On Christmas Eve 1972, humanity received a gift: a photograph of the Earth as a living globe.
Clouds hover over the vast African continent and the Antarctic ice cap, all set against the deep blue of the world’s oceans.
The famous image, known as “Blue Marble,” was taken by NASA astronauts Eugene “Gene” Cernan, Ronald Evans and Harrison Schmidt on December 7 using the Hasselblad camera and Zeiss lens, about 45,000 kilometers (28,000 miles) from home, as the Apollo 17 crew made their way to his way to the moon.
Framed against the black void of space, the detailed image of our planet captured the awe of spaceflight in one frame. (When asked who should be given credit when the shutter clicks, the astronauts refused.)

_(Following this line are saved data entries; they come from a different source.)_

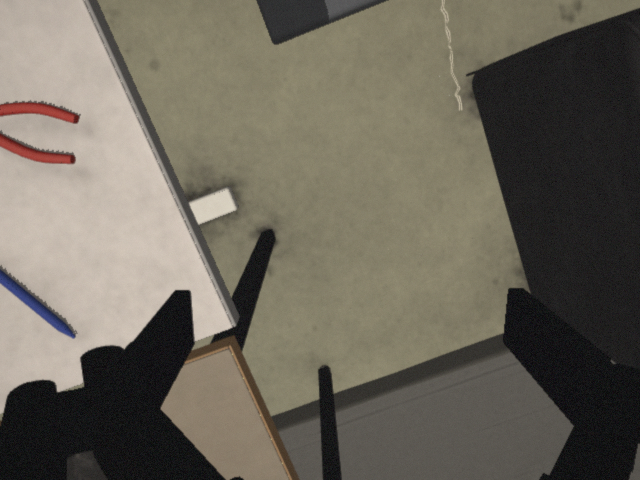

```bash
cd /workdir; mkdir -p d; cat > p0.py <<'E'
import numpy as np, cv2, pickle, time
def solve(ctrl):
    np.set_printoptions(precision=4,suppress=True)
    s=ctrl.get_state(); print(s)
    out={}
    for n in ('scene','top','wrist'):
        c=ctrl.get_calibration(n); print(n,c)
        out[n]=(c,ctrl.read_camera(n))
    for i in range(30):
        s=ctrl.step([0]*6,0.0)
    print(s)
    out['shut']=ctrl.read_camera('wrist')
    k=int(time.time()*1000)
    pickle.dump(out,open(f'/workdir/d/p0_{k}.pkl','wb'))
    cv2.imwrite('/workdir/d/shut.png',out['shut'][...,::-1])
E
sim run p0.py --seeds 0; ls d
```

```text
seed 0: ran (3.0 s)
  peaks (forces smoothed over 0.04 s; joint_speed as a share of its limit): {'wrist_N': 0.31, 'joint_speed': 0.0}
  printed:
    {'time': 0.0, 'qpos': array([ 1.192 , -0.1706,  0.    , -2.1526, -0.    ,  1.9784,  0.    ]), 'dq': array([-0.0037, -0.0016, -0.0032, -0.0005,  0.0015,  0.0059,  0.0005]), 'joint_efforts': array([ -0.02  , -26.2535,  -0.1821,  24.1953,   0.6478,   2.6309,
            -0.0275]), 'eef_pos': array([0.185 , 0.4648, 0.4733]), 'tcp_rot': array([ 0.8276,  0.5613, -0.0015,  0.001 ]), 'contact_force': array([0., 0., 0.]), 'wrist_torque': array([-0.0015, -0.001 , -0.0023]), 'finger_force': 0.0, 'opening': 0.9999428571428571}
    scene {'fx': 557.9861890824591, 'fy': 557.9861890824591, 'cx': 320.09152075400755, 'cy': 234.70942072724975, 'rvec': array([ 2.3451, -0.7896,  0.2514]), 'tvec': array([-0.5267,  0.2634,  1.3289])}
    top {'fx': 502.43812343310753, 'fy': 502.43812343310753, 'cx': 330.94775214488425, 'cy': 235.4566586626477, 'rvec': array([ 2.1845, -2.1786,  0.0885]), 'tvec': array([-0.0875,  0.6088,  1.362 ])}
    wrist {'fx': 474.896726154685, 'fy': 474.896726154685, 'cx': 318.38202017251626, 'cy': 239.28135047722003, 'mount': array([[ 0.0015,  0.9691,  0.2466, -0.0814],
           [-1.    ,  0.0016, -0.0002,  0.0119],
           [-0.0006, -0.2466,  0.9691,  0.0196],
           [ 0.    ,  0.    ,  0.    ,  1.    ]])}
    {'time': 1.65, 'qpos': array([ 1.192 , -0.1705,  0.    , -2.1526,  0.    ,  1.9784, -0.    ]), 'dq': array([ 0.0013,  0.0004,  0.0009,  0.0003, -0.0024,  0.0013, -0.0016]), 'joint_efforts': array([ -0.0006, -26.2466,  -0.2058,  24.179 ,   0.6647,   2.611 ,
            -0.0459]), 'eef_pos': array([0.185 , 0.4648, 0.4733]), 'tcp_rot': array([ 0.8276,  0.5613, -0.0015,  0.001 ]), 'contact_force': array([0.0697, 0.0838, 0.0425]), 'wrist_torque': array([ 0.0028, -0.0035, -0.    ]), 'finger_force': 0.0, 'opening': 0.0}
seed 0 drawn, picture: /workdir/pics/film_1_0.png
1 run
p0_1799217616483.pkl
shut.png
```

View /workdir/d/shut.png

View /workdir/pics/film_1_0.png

It’s called the “overview effect,” and it’s the astronauts’ unique point of view of Earth as a planet against the vast backdrop of the universe. Several astronauts have said they feel more protective of our home and its thin atmosphere, both of which look so fragile from space, after gaining this perspective.
Apollo 17 lifted off in the early morning hours of December 7. attributed to him: NASA
Stephen Garber, a historian in NASA’s Department of History, said the Apollo 17 crew did not set out to capture such a distinctive photo. Nor was it a major component of the mission plan.
“It was part of that greater awareness of the value of images, not only in terms of science, but also in terms of culture, politics and all the other aspects that motivated the decision to take cameras into space in the first place,” he said.
The moment flashed back to another Christmas Eve, four years ago, when the Apollo 8 astronauts—Frank Borman, Jim Lovell, and William Anders—became the first humans to orbit the Moon and witness the “Earthrise” as our planet rose above the deserted Earth. The surface of the moon.
Anders famously said, “We came all this way to explore the Moon, and most importantly, we discovered the Earth.”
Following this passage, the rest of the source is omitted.